We got some great news on Thursday…
Berkay got his visit visa!

This means he can come to the UK for Christmas, New Year and back again in March for mum’s wedding. So happy!
It’s only a 6 month visa, and he’s only planning on staying for a total of 6 weeks out of that time, but it’s such hard work to get visas to the UK, as I have mentioned before.

I really didn’t think he’d get the visa this year, so it was a lovely suprise and I’m so glad, this one was more important than the rest as previous years I was living with him, but this year if he didn’t get his visa who know’s when I’d see him again.  I have spoken recently about not feeling like I fit in here anymore, so having Berkay with me for Christmas is going to make me feel a lot happier, I can finally start to look forward to the holidays like everybody else! (:

Still yet to book his flights, but hopefully he’s coming mid December for 3 weeks. Our friend will be looking after our lovely Boncuk, if only Berkay could smuggle her in his suitcase! 😦 ❤

If anyone has any questions about visit visas, feel free to ask, always here to help!

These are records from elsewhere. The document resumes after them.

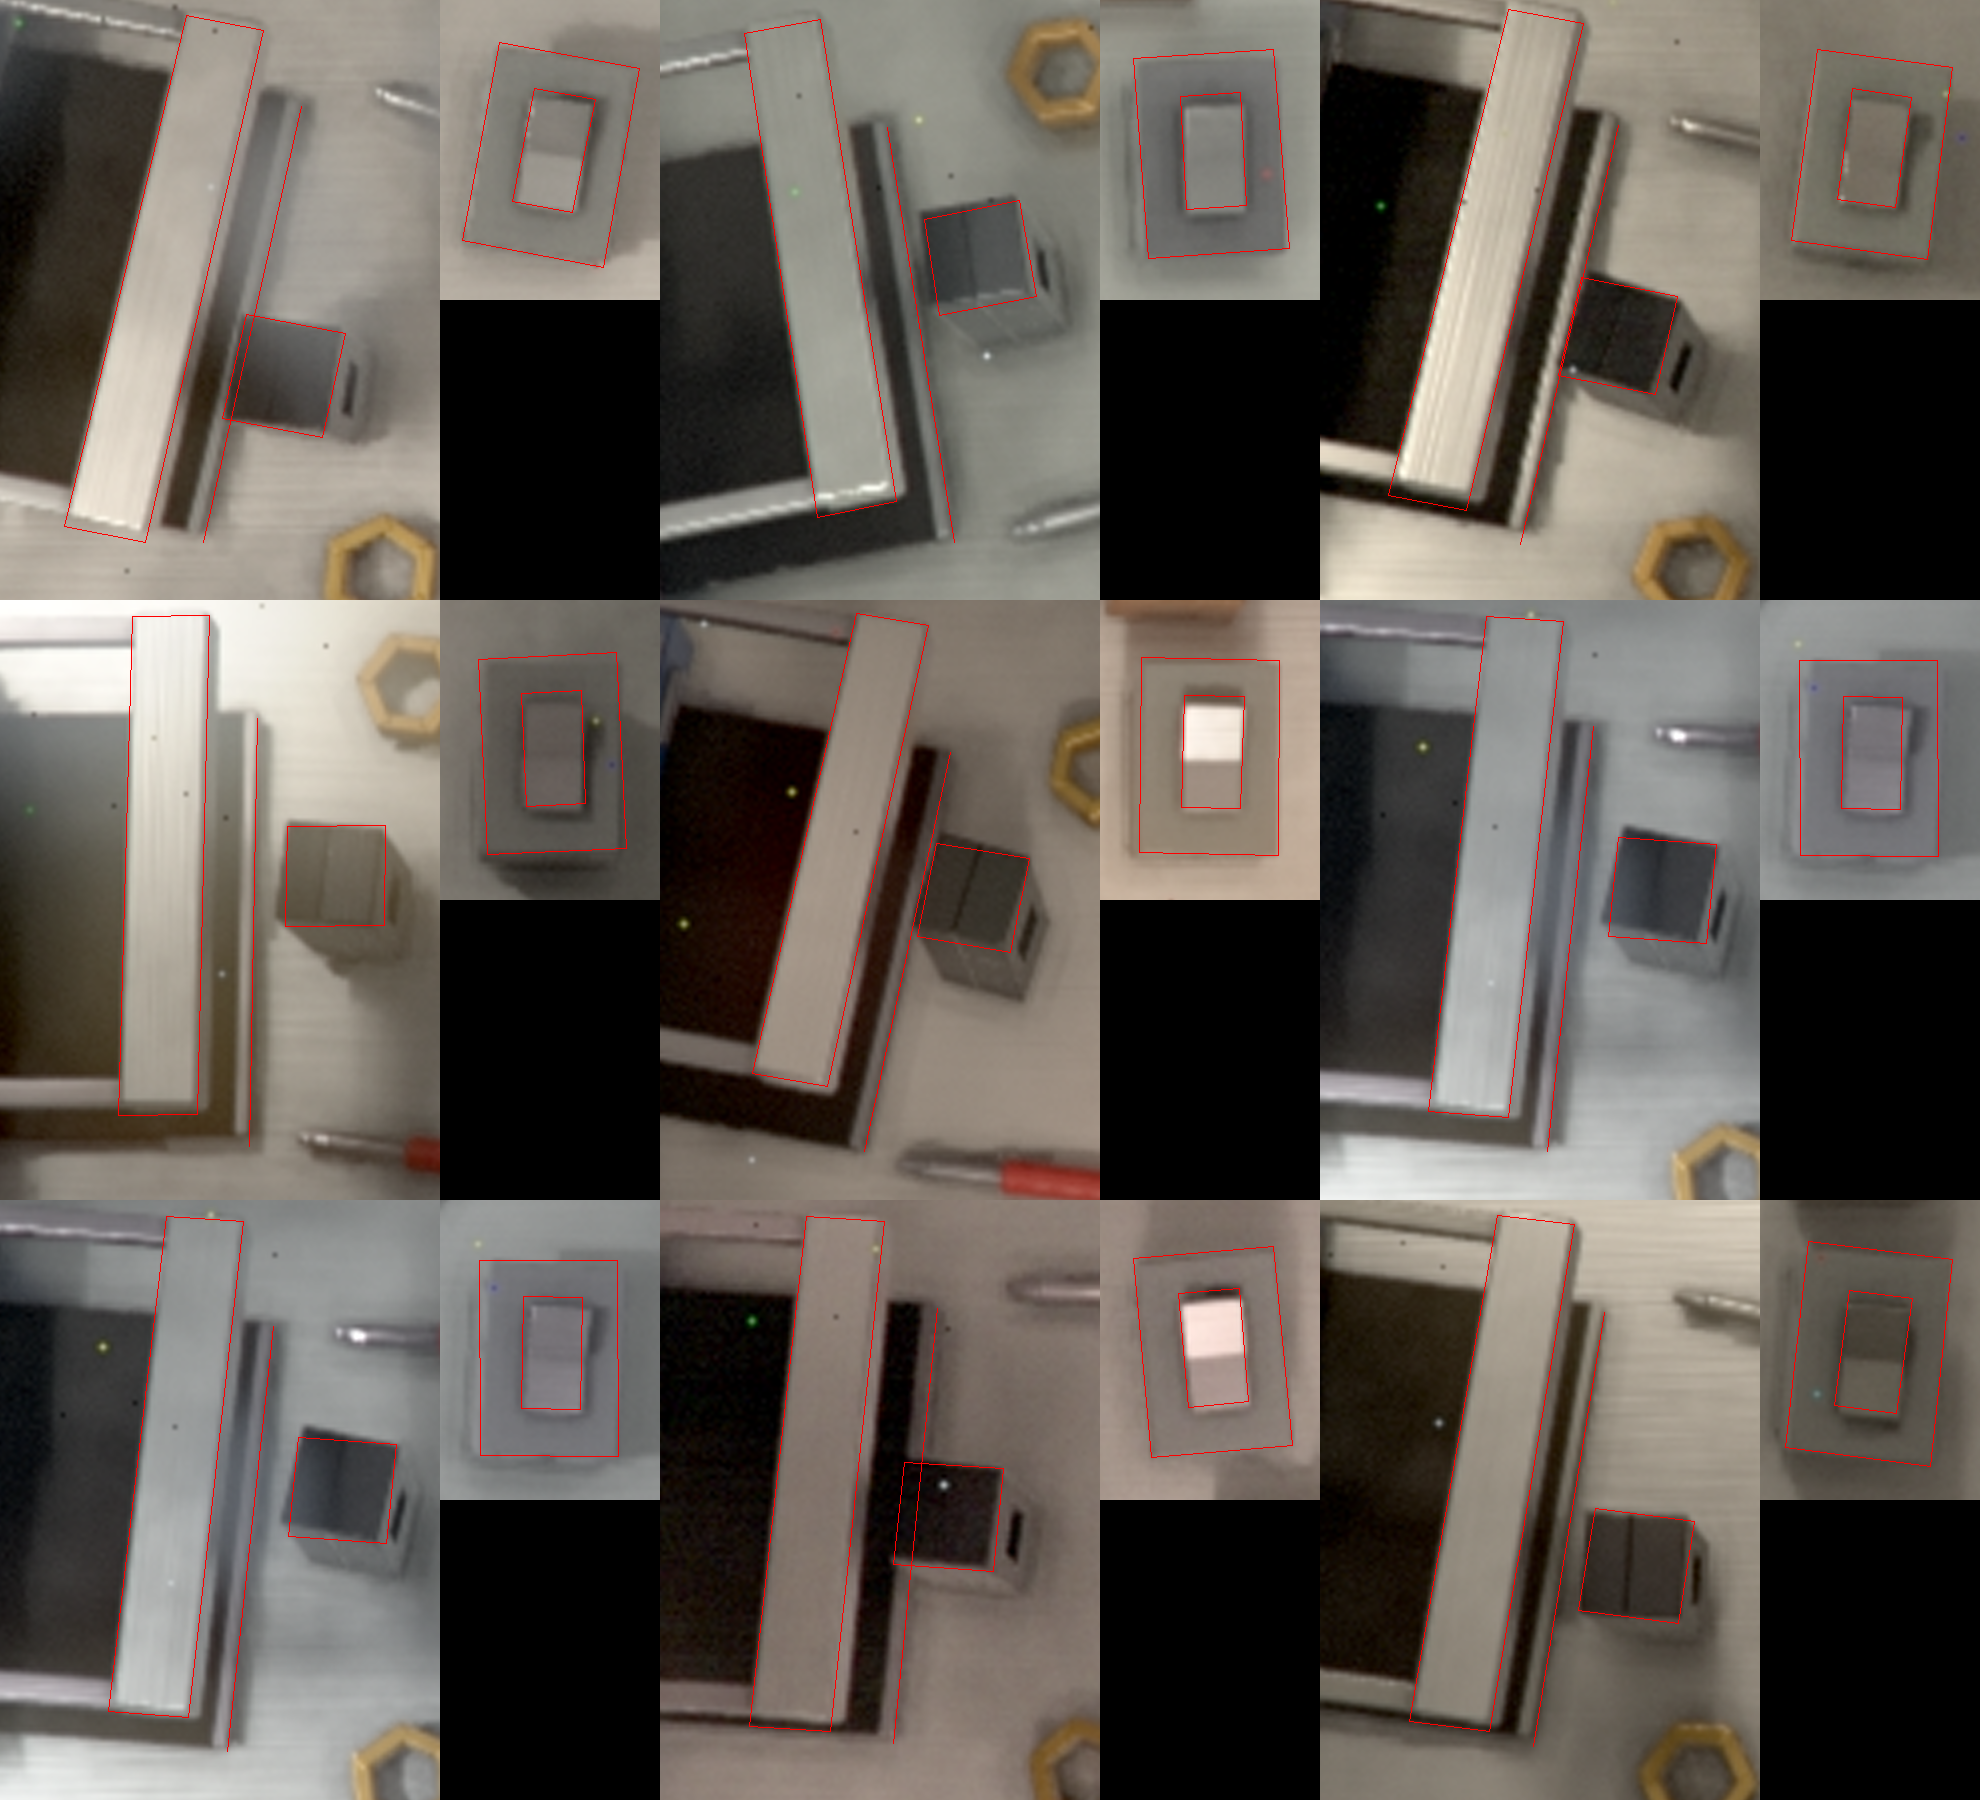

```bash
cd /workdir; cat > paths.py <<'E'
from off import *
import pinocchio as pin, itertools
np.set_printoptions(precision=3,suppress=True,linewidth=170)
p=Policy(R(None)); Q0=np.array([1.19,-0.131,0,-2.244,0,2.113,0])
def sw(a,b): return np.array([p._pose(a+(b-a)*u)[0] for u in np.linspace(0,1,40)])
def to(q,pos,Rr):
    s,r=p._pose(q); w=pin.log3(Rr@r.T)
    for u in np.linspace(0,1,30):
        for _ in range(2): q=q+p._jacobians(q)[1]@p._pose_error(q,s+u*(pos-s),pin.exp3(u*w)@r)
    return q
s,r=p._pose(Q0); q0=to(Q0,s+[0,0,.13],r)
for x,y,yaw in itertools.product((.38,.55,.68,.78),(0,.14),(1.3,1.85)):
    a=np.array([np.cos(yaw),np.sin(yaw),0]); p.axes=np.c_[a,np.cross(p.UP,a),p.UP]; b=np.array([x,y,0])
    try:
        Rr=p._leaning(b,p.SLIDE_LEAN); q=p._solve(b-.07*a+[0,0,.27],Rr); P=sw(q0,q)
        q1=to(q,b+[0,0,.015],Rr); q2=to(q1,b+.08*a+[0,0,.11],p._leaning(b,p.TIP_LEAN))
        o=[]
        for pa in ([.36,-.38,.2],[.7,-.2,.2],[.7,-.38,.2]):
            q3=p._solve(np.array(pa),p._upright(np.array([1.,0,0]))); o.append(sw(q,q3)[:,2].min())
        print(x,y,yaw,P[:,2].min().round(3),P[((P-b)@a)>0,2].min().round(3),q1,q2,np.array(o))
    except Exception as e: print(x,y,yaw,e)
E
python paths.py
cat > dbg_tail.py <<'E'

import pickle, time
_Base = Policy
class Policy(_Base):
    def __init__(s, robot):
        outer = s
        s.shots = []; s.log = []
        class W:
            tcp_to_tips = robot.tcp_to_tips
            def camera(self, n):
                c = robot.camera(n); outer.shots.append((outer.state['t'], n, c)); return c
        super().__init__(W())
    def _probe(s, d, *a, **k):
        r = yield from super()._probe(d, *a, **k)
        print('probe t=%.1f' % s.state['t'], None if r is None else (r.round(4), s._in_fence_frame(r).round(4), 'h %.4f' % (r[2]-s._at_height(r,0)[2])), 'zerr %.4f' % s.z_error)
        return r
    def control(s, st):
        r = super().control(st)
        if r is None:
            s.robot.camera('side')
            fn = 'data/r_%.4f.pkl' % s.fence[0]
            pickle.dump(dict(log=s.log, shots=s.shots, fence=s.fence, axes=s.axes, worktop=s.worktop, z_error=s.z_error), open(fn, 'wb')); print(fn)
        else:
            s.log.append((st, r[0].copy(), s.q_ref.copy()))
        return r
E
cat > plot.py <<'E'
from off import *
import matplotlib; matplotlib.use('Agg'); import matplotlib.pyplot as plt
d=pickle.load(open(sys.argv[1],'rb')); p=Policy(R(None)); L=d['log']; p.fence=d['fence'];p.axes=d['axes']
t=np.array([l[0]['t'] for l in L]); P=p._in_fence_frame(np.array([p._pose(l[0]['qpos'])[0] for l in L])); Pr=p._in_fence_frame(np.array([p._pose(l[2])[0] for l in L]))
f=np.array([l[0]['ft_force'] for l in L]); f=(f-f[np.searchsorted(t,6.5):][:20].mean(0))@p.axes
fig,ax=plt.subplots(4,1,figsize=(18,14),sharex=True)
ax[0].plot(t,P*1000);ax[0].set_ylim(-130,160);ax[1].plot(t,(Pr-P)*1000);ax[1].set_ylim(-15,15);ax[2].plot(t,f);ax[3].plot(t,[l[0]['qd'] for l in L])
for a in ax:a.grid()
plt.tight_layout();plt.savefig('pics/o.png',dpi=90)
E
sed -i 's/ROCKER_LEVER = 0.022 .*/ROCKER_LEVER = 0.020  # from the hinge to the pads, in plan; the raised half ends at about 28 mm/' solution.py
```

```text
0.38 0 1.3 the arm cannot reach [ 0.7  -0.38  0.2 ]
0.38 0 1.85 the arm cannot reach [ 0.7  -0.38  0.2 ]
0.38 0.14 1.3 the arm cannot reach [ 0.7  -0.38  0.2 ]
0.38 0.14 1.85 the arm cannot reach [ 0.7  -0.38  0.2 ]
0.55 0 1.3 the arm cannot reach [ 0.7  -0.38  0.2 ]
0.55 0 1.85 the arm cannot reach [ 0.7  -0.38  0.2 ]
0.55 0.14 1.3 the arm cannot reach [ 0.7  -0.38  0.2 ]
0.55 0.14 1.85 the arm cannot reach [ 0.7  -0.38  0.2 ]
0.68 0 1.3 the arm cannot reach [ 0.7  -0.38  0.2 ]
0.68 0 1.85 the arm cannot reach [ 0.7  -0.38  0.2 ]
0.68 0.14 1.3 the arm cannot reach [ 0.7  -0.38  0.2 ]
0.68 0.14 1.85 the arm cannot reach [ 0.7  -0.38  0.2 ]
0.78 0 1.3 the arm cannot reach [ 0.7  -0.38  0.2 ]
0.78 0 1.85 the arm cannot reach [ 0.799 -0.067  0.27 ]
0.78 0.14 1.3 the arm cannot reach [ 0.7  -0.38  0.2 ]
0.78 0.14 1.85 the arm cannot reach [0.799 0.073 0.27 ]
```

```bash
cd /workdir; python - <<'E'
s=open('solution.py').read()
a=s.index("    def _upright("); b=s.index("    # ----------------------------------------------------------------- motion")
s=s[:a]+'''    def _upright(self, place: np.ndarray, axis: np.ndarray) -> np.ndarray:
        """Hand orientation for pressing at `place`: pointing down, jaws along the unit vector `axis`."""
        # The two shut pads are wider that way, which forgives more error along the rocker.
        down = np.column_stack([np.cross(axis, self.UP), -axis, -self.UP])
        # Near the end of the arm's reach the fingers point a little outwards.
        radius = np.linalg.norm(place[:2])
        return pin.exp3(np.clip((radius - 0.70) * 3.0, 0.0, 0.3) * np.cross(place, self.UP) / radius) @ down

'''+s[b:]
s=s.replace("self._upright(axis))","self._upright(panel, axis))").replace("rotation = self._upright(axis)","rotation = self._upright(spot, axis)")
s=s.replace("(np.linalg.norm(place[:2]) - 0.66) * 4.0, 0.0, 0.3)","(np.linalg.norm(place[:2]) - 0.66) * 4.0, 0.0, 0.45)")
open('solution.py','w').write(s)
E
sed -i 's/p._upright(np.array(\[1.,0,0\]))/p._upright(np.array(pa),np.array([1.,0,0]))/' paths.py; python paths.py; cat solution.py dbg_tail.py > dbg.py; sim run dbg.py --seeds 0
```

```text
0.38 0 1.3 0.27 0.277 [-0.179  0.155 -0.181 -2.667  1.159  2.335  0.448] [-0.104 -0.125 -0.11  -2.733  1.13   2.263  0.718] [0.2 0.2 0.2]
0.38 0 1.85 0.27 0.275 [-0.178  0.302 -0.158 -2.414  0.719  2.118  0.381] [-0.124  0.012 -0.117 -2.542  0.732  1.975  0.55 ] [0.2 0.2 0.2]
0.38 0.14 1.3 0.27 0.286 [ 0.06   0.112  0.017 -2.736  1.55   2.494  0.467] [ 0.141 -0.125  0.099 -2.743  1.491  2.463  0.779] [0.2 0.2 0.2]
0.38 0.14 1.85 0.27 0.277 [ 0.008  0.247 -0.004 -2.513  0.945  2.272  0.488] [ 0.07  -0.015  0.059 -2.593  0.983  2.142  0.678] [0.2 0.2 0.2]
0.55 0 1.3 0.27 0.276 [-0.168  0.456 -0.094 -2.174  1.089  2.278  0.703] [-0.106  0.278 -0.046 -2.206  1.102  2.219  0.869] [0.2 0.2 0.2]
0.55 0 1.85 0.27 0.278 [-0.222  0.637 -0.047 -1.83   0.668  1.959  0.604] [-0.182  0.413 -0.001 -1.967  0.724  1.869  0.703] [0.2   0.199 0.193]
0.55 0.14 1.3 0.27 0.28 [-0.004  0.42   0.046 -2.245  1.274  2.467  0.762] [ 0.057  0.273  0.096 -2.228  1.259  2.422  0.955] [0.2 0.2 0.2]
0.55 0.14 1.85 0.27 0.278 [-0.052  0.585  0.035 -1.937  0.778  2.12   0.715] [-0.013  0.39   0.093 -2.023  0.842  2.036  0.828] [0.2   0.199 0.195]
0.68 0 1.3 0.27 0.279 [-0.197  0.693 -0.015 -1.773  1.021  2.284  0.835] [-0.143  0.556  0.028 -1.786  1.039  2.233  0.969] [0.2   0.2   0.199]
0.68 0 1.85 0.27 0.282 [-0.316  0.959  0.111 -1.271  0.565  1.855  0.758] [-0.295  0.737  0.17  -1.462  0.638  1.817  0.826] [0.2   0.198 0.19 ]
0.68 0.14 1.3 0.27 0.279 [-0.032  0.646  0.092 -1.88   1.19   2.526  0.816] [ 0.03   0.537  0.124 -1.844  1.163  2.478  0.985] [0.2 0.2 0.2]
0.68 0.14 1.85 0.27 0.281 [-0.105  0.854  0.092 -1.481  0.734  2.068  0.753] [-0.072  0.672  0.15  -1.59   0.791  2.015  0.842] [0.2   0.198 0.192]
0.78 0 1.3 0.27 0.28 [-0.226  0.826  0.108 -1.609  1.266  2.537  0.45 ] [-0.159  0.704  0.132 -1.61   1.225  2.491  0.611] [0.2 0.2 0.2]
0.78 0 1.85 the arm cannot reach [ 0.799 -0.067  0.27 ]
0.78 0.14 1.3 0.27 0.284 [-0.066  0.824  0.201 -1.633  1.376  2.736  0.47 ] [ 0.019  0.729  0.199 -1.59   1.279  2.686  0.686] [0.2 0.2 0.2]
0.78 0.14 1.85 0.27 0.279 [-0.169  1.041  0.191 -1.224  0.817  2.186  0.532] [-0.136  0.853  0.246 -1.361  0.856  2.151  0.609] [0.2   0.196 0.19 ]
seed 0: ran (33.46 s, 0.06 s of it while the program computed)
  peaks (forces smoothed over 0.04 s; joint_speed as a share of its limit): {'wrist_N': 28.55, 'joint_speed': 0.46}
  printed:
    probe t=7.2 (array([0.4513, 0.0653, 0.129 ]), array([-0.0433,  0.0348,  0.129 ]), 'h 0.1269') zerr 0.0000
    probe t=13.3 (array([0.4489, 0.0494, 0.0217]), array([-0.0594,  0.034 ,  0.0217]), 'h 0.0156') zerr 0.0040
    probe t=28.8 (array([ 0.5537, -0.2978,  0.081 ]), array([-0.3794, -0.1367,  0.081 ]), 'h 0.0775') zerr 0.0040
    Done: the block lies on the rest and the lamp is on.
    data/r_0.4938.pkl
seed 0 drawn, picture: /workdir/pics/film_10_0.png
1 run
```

Berkay & Boncuk settling in..

I can safely say Boncuk is LOVING being at the hotel 24/7 and being able to walk around the grounds with no danger of her getting out. The hotel is closed and Berkay is the only one there, apart from the security man, who happens to be Berkays best friend! (: Boncuk is being a good little guard dog, barking and waking them up to investigate when someone/something is there who shoudn’t be!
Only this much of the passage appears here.